At Step S1004, the predicted motion vector compensation section 601 sorts indices pmvIdx of candidates of the predicted motion vector with the reference destinations of the candidates of the predicted motion vector, the components of the motion vector, and the like. The predicted motion vector compensation section 601 identifies the predicted motion vector among the sorted pmvIdxs.

At Step S1005, the motion vector determining section 208 calculates the motion vector of the block to be decoded using the identified predicted motion vector.

As above, according to the eighth embodiment, it is possible to appropriately decode encoded data with a reduced encoding amount for a motion vector by decoding in the reverse order of the encoding process according to the seventh embodiment.

Modified Example

FIG. 26 is a block diagram illustrating an example of a configuration of an image processing apparatus 700. The image processing apparatus 700 is an example of the moving image encoding apparatus or the moving image decoding apparatus described in the embodiments. As illustrated in FIG. 26, the image processing apparatus 700 includes a control section 701, a main memory section 702, an auxiliary storage section 703, a drive device 704, a network I/F section 706, an input section 707, and a display section 708. These configuration elements are connected with each other via a bus to send/receive data.

The control section 701 is a CPU in a computer for controlling devices and for calculating and processing data. The control section 701 is also a processing unit for executing a program stored in the main memory section 702 and the auxiliary storage section 703, receives data from the input section 707 or storage devices, calculates and processes the data to output it to the display section 708, the storage devices, and the like.

The main memory section 702 includes a ROM (Read Only Memory), a RAM (Random Access Memory), and the like, which is a memory device for storing or temporarily holding programs and data executed by the control section 701 such as basic software, namely OS, and application software.

The auxiliary storage section 703 includes an HDD (Hard Disk Drive) and the like, which is a storage device for storing data relevant to the application software.

The drive device 704 reads a program from a recording medium 705, for example, a flexible disk, to install the program into the storage device.

Also, a predetermined program is stored in the recording medium 705, which is installed into the image processing apparatus 700 via the drive device 704. The installed predetermined program can be executed by the image processing apparatus 700.

The network I/F section 706 is an interface between the image processing apparatus 700 and peripheral devices that have communication functions and are connected with a network such as a LAN, a WAN or the like constructed with data transmission lines such as wire/wireless lines.

The input section 707 includes a cursor key, a keyboard provided with keys for entering numerals and other functions, a mouse, a touchpad, and the like for selecting a key on the display screen on the display section 708. The input section 707 is also a user interface for a user to enter an operation command or data to the control section 701.

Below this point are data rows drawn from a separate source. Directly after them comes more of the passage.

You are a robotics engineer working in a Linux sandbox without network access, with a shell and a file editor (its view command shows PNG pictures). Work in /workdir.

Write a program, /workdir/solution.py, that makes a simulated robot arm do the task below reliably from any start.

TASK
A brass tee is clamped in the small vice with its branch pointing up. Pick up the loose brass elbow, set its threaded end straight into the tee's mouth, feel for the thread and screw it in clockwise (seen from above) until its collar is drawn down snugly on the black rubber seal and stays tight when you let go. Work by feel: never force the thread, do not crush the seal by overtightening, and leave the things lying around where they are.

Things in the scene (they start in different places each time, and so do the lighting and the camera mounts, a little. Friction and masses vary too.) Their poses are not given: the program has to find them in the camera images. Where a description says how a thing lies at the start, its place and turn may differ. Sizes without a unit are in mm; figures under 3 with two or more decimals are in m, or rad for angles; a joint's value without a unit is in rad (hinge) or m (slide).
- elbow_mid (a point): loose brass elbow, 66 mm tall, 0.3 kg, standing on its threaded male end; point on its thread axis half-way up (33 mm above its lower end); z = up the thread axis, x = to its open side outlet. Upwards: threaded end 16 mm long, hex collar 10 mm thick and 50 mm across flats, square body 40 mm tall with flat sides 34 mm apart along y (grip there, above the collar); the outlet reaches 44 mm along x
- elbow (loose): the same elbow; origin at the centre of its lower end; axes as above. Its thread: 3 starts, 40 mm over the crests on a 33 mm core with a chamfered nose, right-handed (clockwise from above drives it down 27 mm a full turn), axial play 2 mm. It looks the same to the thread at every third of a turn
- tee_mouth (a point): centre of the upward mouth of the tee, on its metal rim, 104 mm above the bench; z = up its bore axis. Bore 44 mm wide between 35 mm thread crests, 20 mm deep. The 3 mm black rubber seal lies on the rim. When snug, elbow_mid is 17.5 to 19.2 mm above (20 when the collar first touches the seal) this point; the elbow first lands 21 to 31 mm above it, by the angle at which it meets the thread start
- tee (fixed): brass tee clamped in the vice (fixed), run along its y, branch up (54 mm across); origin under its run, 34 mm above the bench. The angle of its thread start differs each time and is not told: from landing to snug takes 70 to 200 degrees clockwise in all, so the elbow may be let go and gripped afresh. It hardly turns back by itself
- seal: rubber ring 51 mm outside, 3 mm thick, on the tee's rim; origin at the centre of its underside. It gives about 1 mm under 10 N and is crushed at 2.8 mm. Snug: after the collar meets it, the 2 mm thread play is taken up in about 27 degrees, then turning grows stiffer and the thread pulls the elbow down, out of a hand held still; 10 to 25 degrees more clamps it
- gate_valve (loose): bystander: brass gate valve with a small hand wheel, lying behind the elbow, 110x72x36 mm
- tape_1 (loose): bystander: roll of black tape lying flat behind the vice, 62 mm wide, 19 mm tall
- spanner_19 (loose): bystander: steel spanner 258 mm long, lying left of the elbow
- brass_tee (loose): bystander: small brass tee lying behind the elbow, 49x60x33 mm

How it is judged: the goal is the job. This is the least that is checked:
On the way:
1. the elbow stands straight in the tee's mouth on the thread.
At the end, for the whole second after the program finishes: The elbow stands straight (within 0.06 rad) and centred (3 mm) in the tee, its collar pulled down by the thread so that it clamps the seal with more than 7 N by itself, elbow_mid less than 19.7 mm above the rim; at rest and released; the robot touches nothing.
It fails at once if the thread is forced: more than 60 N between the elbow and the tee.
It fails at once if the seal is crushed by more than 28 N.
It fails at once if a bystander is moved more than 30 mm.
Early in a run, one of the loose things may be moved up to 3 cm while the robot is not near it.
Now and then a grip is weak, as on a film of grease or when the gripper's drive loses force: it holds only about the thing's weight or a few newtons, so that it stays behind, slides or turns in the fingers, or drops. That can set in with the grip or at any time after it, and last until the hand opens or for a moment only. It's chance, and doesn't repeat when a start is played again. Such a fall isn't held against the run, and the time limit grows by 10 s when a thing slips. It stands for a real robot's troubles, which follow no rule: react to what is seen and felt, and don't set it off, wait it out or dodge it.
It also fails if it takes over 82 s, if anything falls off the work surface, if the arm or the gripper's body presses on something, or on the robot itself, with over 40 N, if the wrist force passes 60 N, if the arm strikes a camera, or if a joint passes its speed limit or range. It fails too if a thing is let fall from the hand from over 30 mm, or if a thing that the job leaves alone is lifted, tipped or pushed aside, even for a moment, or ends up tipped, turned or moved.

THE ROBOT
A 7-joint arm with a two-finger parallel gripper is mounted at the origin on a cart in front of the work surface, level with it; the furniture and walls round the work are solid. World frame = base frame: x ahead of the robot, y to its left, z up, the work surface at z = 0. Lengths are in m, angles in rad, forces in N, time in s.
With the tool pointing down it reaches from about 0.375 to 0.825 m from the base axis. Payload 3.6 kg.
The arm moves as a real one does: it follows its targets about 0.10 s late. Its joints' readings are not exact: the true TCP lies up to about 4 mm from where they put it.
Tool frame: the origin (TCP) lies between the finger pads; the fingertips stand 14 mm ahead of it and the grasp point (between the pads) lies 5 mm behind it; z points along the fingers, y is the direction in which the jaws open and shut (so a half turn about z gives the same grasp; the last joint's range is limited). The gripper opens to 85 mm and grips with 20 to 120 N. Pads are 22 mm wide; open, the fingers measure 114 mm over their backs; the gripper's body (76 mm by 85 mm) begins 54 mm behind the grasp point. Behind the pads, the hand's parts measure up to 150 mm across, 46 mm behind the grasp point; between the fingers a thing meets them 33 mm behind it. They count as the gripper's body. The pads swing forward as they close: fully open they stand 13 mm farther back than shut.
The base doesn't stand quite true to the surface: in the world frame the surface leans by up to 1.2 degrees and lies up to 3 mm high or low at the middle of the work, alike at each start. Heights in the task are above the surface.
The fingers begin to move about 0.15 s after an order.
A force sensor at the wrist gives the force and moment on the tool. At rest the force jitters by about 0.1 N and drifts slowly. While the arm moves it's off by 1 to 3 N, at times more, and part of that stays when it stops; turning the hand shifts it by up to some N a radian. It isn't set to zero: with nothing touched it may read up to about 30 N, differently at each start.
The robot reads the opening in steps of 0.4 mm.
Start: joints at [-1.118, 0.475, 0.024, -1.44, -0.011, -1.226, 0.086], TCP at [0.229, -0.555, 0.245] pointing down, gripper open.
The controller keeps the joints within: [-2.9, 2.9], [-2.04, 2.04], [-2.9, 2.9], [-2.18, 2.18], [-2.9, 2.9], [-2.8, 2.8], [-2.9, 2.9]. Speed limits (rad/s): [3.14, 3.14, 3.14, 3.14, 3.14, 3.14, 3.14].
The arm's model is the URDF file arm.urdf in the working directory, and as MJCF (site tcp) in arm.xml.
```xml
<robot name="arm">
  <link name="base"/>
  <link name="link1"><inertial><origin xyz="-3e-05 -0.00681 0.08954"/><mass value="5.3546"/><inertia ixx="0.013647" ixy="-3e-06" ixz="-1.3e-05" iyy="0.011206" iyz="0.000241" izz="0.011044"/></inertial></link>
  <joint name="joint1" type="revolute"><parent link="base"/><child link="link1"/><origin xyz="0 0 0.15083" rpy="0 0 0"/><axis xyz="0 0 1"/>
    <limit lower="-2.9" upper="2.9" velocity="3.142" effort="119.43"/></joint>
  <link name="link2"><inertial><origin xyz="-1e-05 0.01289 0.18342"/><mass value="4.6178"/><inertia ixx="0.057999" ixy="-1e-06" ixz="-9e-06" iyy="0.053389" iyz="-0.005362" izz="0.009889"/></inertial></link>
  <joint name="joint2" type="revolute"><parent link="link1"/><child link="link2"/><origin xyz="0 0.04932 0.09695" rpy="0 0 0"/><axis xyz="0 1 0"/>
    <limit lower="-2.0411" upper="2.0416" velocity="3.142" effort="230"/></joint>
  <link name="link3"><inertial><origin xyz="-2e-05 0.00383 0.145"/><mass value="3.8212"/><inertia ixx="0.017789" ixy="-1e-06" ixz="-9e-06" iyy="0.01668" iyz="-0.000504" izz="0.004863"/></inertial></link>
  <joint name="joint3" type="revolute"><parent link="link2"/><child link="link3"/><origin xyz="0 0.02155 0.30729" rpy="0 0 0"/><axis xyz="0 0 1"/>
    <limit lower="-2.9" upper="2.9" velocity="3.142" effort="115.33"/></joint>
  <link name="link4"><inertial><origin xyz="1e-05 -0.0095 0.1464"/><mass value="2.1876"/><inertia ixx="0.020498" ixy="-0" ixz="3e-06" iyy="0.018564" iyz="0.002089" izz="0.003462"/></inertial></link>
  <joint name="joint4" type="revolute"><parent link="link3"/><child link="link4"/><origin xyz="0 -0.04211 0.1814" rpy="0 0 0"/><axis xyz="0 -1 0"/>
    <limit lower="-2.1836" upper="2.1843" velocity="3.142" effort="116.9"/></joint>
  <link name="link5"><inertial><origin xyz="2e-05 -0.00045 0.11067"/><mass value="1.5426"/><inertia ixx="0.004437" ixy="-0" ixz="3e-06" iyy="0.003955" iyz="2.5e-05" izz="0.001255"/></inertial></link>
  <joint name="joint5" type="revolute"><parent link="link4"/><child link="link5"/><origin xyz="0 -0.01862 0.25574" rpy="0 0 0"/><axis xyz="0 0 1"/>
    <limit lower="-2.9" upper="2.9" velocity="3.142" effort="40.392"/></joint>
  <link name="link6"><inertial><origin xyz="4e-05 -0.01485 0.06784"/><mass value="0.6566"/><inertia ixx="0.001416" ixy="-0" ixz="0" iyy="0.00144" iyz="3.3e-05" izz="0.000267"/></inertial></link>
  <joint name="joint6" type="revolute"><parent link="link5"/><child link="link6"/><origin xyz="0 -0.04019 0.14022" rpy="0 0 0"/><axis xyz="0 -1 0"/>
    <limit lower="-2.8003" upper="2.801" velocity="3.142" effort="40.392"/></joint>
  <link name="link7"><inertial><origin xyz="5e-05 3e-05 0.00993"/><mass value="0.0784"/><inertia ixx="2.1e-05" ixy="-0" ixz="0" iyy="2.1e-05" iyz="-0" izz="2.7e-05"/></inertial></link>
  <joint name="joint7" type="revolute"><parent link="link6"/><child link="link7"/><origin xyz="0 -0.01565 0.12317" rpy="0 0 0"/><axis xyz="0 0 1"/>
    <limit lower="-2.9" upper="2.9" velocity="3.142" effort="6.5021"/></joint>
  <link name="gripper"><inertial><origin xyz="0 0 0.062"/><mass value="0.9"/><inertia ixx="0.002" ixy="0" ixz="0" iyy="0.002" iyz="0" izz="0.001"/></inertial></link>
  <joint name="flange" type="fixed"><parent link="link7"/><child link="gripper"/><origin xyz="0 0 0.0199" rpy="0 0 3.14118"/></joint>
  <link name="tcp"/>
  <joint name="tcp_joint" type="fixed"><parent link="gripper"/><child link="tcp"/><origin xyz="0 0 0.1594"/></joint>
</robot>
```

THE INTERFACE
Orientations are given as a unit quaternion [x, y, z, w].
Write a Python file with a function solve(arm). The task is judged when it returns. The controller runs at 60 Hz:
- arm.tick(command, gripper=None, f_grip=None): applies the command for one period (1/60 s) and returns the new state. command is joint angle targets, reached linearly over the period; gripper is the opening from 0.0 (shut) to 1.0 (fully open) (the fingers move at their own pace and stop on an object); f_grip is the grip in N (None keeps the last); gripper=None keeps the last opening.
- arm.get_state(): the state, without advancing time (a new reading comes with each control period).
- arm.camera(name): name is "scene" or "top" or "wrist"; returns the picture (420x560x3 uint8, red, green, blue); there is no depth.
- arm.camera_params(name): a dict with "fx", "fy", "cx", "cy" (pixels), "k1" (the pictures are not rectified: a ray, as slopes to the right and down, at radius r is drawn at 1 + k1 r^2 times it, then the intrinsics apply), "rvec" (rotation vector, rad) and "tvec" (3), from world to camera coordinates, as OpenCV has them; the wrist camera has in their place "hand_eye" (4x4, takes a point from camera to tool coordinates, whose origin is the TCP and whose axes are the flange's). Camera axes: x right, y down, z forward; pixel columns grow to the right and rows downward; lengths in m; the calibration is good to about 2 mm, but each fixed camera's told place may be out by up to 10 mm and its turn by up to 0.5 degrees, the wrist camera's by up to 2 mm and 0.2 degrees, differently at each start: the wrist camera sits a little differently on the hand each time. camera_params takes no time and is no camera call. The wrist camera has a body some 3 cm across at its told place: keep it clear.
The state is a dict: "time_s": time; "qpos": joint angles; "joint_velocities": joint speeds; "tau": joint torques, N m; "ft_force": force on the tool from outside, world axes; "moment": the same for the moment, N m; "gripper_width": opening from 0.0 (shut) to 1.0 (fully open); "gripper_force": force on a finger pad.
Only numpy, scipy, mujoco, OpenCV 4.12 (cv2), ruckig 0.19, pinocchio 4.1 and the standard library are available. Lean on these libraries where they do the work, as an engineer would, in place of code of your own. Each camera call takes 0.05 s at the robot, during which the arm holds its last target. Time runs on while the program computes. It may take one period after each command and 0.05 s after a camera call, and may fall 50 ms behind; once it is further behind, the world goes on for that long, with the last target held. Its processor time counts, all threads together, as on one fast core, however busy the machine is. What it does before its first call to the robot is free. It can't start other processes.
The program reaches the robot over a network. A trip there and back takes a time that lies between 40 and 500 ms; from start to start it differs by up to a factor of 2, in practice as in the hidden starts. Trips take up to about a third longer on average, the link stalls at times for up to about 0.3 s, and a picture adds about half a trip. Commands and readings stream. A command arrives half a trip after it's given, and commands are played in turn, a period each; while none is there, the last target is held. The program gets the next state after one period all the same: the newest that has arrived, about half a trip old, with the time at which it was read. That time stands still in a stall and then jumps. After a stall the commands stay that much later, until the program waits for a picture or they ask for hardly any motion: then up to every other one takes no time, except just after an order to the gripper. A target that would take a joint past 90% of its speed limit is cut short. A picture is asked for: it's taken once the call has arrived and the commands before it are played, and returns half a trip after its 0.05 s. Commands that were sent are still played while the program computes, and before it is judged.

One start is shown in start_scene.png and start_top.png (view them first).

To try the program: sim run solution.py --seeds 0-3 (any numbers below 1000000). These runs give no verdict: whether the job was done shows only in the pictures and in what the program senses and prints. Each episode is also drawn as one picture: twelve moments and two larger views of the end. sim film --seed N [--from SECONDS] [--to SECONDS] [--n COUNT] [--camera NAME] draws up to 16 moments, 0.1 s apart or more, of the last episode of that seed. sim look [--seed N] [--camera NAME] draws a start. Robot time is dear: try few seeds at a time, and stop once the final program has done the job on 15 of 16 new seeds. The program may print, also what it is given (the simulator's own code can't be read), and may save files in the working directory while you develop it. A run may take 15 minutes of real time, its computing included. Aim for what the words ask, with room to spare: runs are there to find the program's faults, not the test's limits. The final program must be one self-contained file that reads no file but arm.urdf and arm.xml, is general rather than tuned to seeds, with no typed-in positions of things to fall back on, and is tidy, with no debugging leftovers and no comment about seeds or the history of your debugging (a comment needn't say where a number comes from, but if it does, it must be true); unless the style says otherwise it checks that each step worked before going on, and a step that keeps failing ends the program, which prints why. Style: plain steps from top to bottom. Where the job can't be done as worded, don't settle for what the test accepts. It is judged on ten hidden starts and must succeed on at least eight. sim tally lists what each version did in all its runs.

The display section 708 is configured with a CRT (Cathode Ray Tube) or an LCD (Liquid Crystal Display), on which data input from the control section 701 is displayed. Here, the display section 708 may be provided externally; in that case, the image processing apparatus 700 has a display control section.

In this way, the moving image encoding process or the moving image decoding process described in the embodiments may be implemented as a program executed by a computer. It is possible to have a computer execute the program installed from a server or the like to implement the moving image encoding process or the moving image decoding process described above.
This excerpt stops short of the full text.